Querida Sarah do passado mês de outubro,
Estás neste momento no pátio das traseiras com a tua terceira chávena de café morno na mão, a usar aquelas calças Lululemon pretas e desbotadas com um buraquinho no joelho esquerdo que juraste deitar fora há seis meses. O cão — a nossa adorável mas profundamente tonta mistura de golden retriever — está a ladrar histericamente para uma pilha de folhas de carvalho molhadas perto da mangueira. Estás a ignorá-lo porque o Leo está neste exato momento a tentar comer um punhado de areia da caixa de areia e a Maya está a gritar por causa de uma minhoca.
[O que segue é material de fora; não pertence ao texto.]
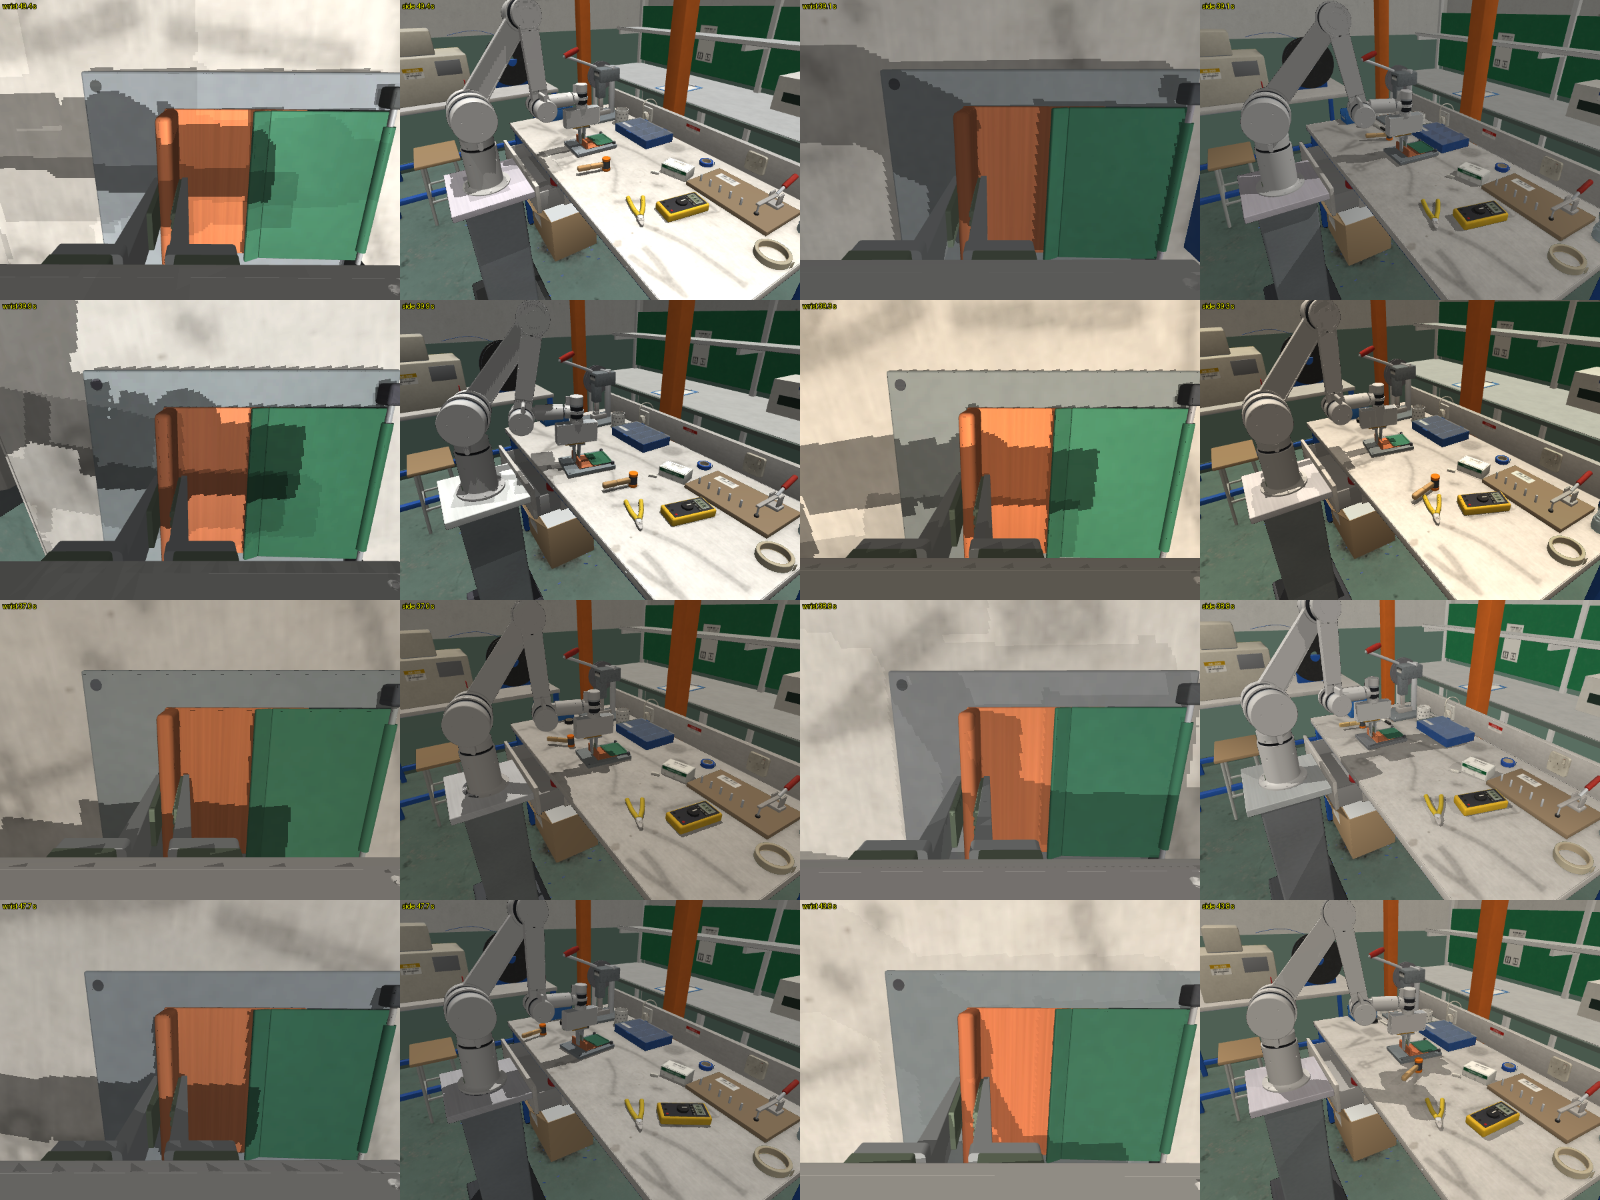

Mas tens de pousar o café agora mesmo. Porque debaixo dessas folhas molhadas está uma batatinha minúscula, a respirar e ferozmente espinhosa.
É uma cria de ouriço-cacheiro. Selvagem. Ou um "hoglet" (como lhes chamam em inglês), que honestamente soa menos a uma majestosa criatura da natureza e mais a um insulto que o Dave gritaria a alguém que se atravessasse à frente dele no trânsito. Vais entrar em pânico. Vais querer fazer um milhão de coisas ao mesmo tempo para salvar esta minúscula criatura da floresta, mas tens de respirar fundo, não deixar o Leo comer mais areia, e ouvir-me.
O pânico completamente inútil do Dave com a salmonela
No segundo em que gritares para o Dave vir lá fora, ele vai correr de meias, ver a bolinha de espinhos e começar imediatamente a berrar sobre doenças. Vai agir como se tivesses acabado de descobrir lixo radioativo nas hortênsias.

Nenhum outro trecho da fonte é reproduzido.